Employers in California have long understood that non-compete clauses (clauses specifically prohibiting an employee from working for a competitor after their termination) in employment agreements are generally unenforceable. This restriction is based on California Business and Professions Code Section 16600, which states that, “every contract by which anyone is restrained from engaging in a lawful profession, trade, or business of any kind is to that extent void,” and California’s “strong public policy of protecting the right of its citizens to pursue any lawful employment and enterprise of their choice.” See Dowell v. Biosense Webster, 179 Cal. App. 4th 564, 575 (2009).
While including a non-compete clause in an employment agreement can in itself risk liability for an employer, other restrictions on an employee’s conduct after their termination have been permissible, including non-solicitation clauses that prohibit former employees from “raiding” an employer’s workforce by reaching out to former coworkers to try to hire them at a new company.
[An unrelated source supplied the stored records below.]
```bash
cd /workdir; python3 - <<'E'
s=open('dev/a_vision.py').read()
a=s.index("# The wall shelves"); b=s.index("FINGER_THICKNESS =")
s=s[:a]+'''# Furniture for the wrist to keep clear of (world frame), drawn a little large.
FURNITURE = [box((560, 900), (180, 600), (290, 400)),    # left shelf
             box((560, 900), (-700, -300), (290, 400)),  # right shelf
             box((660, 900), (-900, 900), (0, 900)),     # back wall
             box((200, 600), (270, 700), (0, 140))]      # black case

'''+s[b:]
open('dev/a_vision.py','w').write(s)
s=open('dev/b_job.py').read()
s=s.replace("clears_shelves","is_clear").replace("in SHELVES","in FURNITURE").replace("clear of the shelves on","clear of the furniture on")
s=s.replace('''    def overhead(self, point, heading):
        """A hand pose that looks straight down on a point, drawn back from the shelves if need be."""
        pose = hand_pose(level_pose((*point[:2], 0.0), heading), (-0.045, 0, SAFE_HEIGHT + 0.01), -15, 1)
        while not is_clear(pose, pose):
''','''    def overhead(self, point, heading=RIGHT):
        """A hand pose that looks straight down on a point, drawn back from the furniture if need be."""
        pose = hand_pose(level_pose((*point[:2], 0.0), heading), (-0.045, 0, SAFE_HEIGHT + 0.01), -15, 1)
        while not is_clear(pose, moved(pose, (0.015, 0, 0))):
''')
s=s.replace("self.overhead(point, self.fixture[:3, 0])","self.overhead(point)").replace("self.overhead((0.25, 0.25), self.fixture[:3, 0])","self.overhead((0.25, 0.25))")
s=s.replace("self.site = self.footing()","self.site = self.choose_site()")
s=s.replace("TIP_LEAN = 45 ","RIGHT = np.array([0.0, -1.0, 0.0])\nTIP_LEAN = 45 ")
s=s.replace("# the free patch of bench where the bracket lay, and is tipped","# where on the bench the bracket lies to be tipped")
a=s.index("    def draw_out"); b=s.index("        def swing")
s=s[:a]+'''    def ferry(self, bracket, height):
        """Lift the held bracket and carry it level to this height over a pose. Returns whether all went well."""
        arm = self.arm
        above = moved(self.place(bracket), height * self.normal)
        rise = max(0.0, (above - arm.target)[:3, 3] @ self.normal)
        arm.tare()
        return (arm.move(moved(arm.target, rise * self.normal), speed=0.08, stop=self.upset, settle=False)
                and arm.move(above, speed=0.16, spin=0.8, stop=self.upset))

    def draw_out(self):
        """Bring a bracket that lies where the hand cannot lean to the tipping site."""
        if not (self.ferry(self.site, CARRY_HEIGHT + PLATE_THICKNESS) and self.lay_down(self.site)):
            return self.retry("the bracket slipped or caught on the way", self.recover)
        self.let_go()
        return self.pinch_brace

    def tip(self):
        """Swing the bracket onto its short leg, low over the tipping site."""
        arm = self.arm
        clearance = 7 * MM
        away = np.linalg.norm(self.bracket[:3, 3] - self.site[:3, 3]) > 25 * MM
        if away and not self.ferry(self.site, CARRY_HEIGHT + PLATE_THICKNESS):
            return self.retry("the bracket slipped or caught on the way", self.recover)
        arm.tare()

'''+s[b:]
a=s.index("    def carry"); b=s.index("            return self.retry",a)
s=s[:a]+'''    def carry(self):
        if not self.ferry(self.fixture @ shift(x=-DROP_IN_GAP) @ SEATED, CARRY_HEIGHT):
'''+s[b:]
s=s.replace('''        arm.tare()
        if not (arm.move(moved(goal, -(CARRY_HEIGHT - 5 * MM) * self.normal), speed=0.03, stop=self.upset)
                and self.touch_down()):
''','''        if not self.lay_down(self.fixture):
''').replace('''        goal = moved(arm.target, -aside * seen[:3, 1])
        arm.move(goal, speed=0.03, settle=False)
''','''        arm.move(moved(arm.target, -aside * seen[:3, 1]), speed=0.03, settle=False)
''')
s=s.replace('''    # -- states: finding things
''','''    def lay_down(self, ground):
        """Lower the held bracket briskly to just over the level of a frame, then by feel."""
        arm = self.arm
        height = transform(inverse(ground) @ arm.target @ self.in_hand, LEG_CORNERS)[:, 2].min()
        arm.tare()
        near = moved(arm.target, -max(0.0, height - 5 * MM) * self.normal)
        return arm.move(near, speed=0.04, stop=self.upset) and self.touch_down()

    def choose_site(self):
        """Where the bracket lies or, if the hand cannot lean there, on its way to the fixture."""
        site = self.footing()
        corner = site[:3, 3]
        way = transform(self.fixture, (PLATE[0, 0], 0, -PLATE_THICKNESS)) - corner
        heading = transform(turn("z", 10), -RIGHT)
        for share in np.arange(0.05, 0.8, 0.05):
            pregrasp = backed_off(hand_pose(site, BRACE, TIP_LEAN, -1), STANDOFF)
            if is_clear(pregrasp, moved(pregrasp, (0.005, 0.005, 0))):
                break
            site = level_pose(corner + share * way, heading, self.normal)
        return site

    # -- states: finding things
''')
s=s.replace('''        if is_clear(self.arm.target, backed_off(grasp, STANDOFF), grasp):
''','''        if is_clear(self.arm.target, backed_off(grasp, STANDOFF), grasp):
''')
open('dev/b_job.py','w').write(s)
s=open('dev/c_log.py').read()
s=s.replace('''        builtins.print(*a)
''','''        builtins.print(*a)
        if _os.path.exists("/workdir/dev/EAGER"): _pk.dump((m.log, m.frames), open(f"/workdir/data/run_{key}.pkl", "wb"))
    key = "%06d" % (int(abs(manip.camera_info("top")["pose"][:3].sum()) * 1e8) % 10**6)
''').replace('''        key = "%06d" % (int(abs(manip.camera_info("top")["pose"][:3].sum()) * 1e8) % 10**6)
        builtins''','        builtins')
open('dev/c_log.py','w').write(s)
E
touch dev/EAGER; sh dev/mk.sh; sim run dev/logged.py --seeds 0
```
In November 2018, however, the California Court of Appeal for the Fourth District held that employee non-solicitation clauses are also invalid under Section 16600, and two courts in the Northern District of California have since agreed.
The courts in these cases followed the same logic as those that barred non-compete clauses - non-solicitation clauses limit employees’ job opportunities by creating fear among employees and employers that hiring employees from the same company may risk expensive litigation, even if intentional “raiding” had not occurred. As a result, non-solicitation clauses are now also both unenforceable and grounds for attorney fee awards, and employers should consult legal counsel before including such provisions in an employment agreement.
Employers still have the right to protect their trade secrets and confidential information from use and disclosure by former employees, so employment agreements should be properly drafted to restrict employees’ post-termination actions to protect these assets. However, if employers simply don’t want employees to leave, the employers need to provide incentives to stay, rather than unenforceable restraints on their employees’ job mobility.